The number of items that can be paired with `A` is 3, or `n-1`:

``````AB
AC
``````

It follows that the number of items that can be paired with `B` is `n-2` (because `B` has already been paired with `A`):

``````BC
BD
``````

and so on...

``````(n-1) + (n-2) + ... + (n-(n-1))
``````

which is the same as

``````1 + 2 + ... + (n-1)
``````

or

``````n(n-1)/2
``````

I was solving this algorithm and get stuck with the pairs part.

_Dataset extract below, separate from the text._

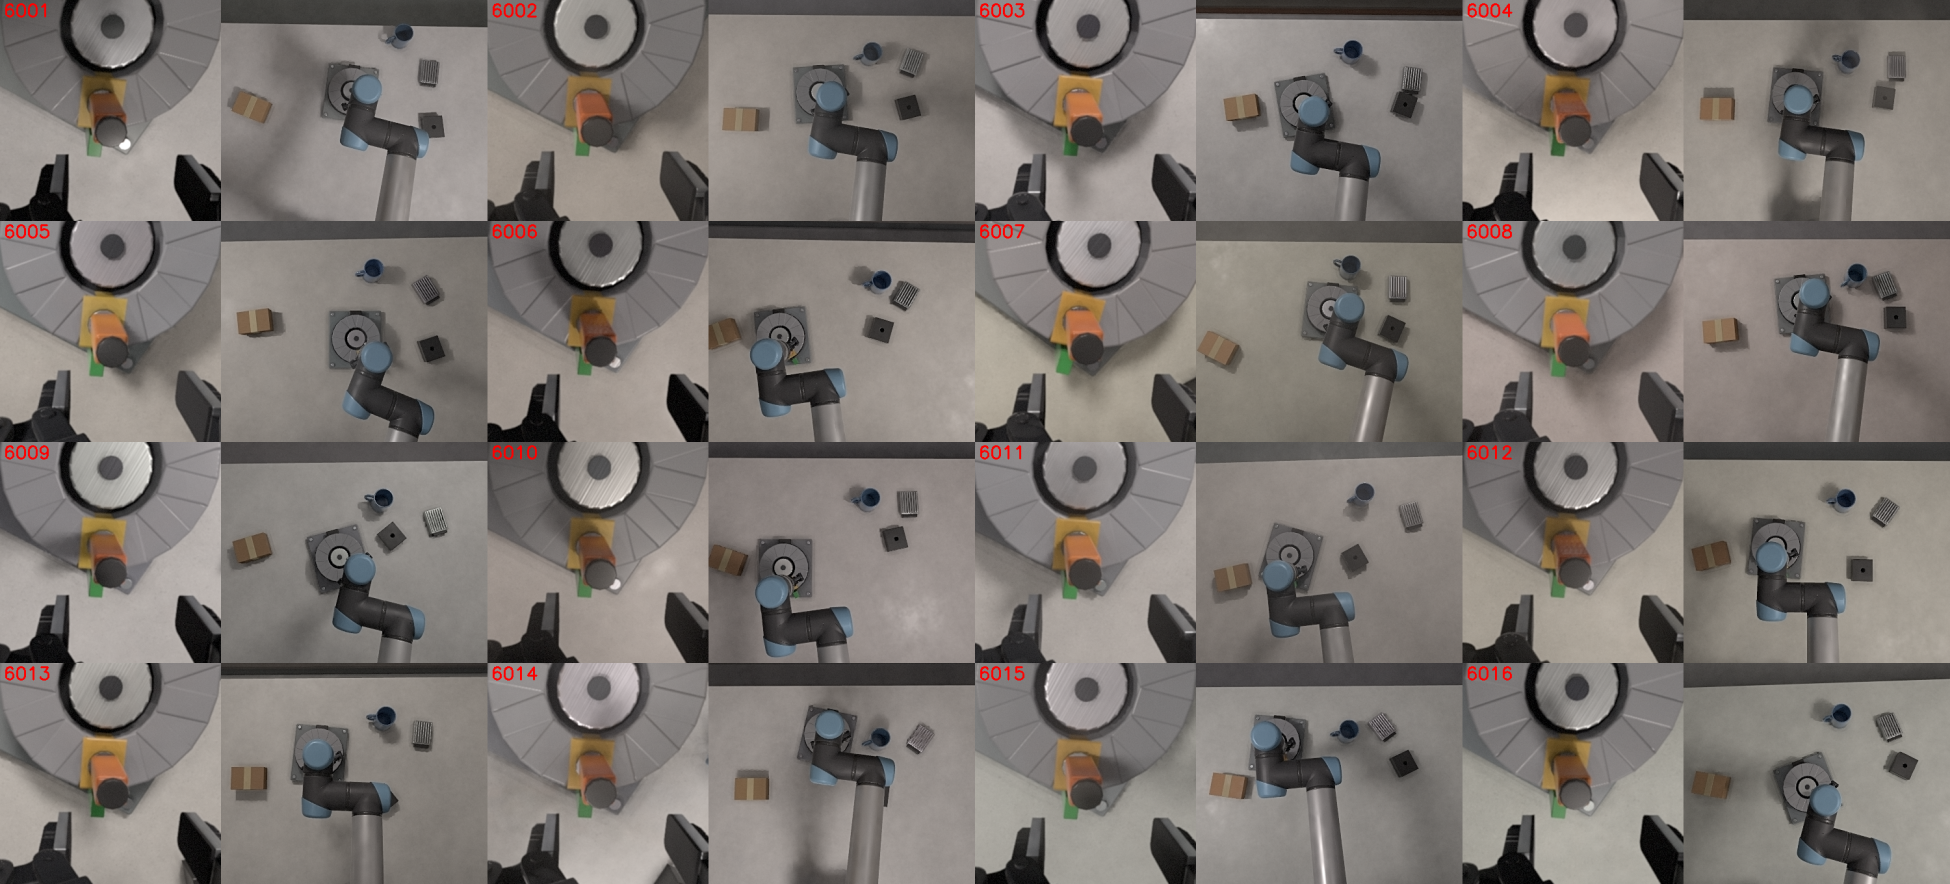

This explanation help me a lot https://betterexplained.com/articles/techniques-for-adding-the-numbers-1-to-100/

So to calculate the sum of series of numbers:

``````n(n+1)/2
``````

But you need to calculate this

``````1 + 2 + ... + (n-1)
``````

So in order to get this you can use

``````n(n+1)/2 - n
``````

that is equal to

``````n(n-1)/2
``````

What you're looking for is n choose k. Basically: For every pair of 100 items, you'd have 4,950 combinations - provided order doesn't matter (AB and BA are considered a single combination) and you don't want to repeat (AA is not a valid pair).